En aquel sexto turno Abel Leal caminó hacia el plato llevando un bate Louisville 125 que Orlando “el ñato” Ramírez le había traído de Estados Unidos y que hasta ese momento no se había decidido a usar; se encomendó a Dios, aferró sus manos al madero y se cuadró para batear. El lanzador tomó impulso, levantó los brazos y lanzó el primer strike. Abel Leal, paciente bateador, se cuadró de nuevo. El lanzador volvió a la carga y con una recta de fuego consiguió el segundo strike. Con dos outs en la novena entrada, sin corredores en las almohadillas, perdiendo tres a dos y con dos strikes en la cuenta, el panorama era desalentador para el equipo de Bolívar. Eso explica la euforia de Édgar Perea en la transmisión. Luego de dos lanzamientos más, por la disciplina que siempre tuvo al bate, Abel Leal pudo igualar la cuenta a dos bolas y dos strikes. Después, ante sendos envíos de Ascensión Díaz, Abel Leal conectó tres fouls consecutivos. Todo parecía perdido. Fue en ese momento que Abel Leal se salió de la caja de bateo para tomar un respiro y fue justo allí que C se le acercó su compadre Bayuelo con aquel pedido trascendental: hágalo por mi mamá.
Abel Leal regresó a la caja de bateo. Ascensión Díaz recibió la seña del receptor, acomodó los dedos índice y corazón sobre las costuras de la pelota, tomó impulso, levantó los brazos y soltó un lanzamiento en curva que no desarrolló todo lo que debía, quedándose en el centro del plato. Abel Leal, excelso bateador, tuvo que haber descifrado la trayectoria de la pelota con solo ver su rotación, tensó los músculos del abdomen y de sus antebrazos, aguzó su visión de tigre y le hizo swing grande. El estadio enmudeció. Solo se oyó el golpe seco de la madera descosiendo la pelota. Desde el mismo momento del impacto Abel Leal supo que se iba de jonrón. Con ese batazo se empató el partido en la novena entrada.

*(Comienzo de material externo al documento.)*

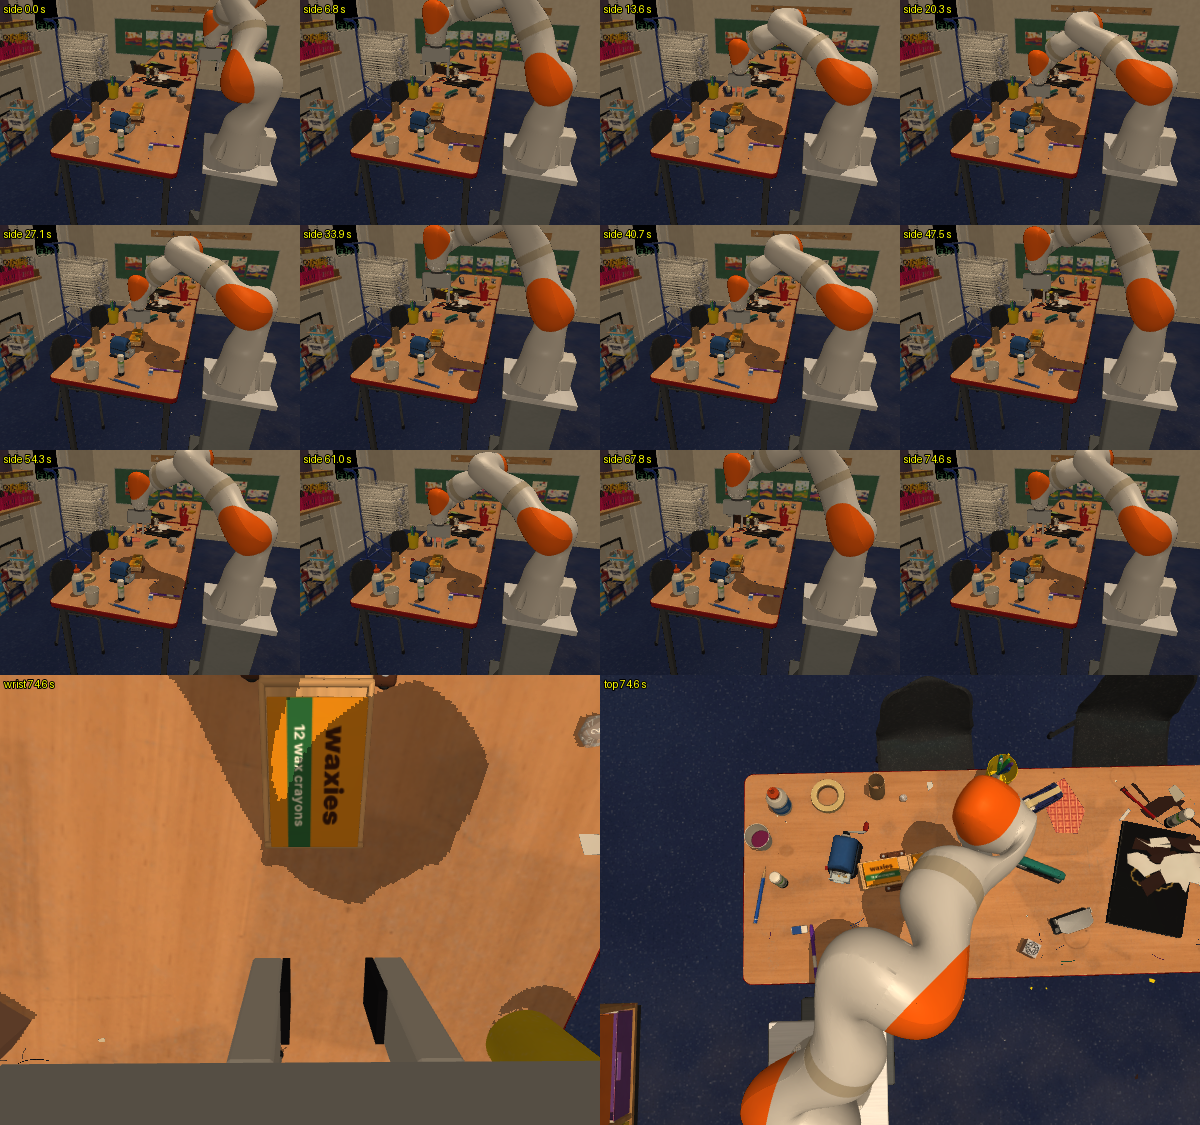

Se dice que en ese batazo la pelota recorrió una distancia cercana a los seiscientos pies; se dice que dos señores en Cartagena murieron por la emoción del jonrón; se dice que el público en el estadio, loco de júbilo, invadió el terreno de juego; se dice que se necesitaron veinte minutos para reanudar el partido; se dice que a Édgar Perea se le quebró su voz de acero y se dice que en Barranquilla no hallaban dónde esconder los carros de bomberos. De lo que no hay dudas es que en la undécima entrada Bolívar ganó el campeonato con hit de Tomás Moreno. Esa tarde de septiembre de 1972 se escribió la leyenda de Abel “el tigre” Leal que, después de cuarenta y dos años, vuelvo y la cuento para que no se extravíe en nuestra memoria líquida. Desde aquella época son varios los que han querido llevar un tigre por apodo; pero tigre, lo que se dice tigre, solo hay uno, y ese es el eterno Abel Leal Díaz.